We will return to the concept paper in more detail later. Here we shall limit ourselves to what Tomas Baert said about the paper and about the underlying developments when he spoke at GBD on October 17. Today's quote, as you have probably guessed, was directed at the freezing up of the dispute settlement system, largely over some of the rulings by the Appellate Body and some of its practices. For its part, the United States has strongly objected to what has been referred to as "gap filling," making the case that countries cannot be bound by rules to which they never agreed. Mr. Baert seemed to express some sympathy for that view but virtually none at all for the U.S. decision to block further appointments to the Appellate Body, which is the final arbiter of WTO disputes.

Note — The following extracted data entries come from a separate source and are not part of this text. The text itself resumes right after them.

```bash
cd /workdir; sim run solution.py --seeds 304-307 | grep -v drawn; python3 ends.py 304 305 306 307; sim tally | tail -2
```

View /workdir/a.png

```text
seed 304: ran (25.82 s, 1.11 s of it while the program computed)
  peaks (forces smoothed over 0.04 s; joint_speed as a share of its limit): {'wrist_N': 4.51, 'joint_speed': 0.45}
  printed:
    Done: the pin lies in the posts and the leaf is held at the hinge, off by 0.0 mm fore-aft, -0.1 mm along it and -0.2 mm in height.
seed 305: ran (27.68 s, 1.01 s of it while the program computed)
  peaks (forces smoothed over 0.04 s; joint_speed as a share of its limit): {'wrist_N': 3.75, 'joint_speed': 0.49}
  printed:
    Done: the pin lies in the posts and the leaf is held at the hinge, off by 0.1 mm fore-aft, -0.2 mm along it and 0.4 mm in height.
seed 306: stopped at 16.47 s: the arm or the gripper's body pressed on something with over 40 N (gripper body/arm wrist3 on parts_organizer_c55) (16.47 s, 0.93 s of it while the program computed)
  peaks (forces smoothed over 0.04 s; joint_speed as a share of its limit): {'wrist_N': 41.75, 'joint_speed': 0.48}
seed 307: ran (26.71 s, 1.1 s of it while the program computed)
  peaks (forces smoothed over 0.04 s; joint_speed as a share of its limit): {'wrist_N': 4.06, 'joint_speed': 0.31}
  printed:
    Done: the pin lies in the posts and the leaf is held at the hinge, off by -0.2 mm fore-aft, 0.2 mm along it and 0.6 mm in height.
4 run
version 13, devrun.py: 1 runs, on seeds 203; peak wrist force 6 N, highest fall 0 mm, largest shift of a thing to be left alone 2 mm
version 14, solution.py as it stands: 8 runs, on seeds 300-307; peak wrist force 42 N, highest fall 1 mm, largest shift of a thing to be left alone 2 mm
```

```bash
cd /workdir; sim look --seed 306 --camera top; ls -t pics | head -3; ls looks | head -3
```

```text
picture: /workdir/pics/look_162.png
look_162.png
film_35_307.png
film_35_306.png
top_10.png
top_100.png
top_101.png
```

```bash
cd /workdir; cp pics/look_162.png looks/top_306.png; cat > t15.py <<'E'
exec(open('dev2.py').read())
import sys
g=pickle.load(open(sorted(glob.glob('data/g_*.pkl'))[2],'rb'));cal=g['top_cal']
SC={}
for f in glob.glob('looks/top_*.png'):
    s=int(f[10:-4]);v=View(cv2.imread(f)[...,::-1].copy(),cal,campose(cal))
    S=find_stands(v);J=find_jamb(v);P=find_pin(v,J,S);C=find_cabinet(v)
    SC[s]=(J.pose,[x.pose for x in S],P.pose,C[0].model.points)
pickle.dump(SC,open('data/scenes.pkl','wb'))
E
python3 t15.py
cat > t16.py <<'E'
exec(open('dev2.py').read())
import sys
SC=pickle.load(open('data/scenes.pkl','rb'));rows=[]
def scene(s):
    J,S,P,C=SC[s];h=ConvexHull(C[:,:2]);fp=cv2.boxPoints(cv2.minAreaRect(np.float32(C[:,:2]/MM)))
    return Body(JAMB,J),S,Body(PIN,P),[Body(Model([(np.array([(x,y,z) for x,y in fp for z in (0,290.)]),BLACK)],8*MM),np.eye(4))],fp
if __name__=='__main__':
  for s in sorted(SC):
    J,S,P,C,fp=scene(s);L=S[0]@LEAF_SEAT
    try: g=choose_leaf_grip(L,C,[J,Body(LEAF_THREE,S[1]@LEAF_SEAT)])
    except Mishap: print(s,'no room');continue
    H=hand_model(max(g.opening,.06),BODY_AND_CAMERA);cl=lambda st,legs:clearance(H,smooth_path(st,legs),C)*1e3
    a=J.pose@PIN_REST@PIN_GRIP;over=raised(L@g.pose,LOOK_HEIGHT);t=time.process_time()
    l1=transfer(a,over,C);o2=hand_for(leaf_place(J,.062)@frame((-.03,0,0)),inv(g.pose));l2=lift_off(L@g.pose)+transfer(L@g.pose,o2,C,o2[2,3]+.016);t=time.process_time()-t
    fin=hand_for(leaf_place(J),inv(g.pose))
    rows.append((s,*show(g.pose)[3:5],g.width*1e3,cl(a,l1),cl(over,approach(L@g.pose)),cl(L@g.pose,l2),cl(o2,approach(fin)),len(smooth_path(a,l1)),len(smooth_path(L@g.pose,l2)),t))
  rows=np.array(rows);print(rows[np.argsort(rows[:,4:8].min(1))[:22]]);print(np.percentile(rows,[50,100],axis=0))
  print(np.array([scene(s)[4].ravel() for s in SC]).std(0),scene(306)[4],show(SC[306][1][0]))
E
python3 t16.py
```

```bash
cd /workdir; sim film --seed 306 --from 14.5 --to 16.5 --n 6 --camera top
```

At the start of his presentation, Mr. Baert noted that "There are WTO incompatible, unilateral measures that are proliferating, [and] there is blockage at the WTO Appellate Body." Today's featured quote came further on. Mr. Baert fleshed it out this way:
We like rules, the rule of law. We do not like the rule of lawyers. So we are not trying to have an Appellate Body or a dispute settlement organization engaged in judicial activism, that tries to fill the gaps in the rulebook. We rather want to fill those gaps as members ourselves. And so, we are putting forward a number of ideas about what can be done to update the rulebook. And that is not so much a new question, but it is one which has become very, very timely. As the world has changed, the WTO has not or not sufficiently at least, and so we need to look at the rulebook. In areas like e-commerce, digital trade, state-owned enterprises, the broad issue of public footprints on private markets, that is where we believe we can do a lot better and we can improve and upgrade the rulebook so as to have a rules-based open trading system, one that provides certainty and predictability.
The EU Commission believes that, in effect, all three of the principal pillars of the WTO are broken: the negotiating function, the disputes settlement system, and what Mr. Baert referred to as transparency and decision- making.
We have prepared a transcript of Mr. Baert's comments. That will be on the GBD website soon, along with the tape of his remarks, and so we will not try to squeeze everything in here. Just a few things. He talked about "the elephant in the room," China, and so should we. As mentioned, he highlighted some of the issues that feature prominently in critiques of China's participation in the WTO, including the outsized role of state-owned enterprises.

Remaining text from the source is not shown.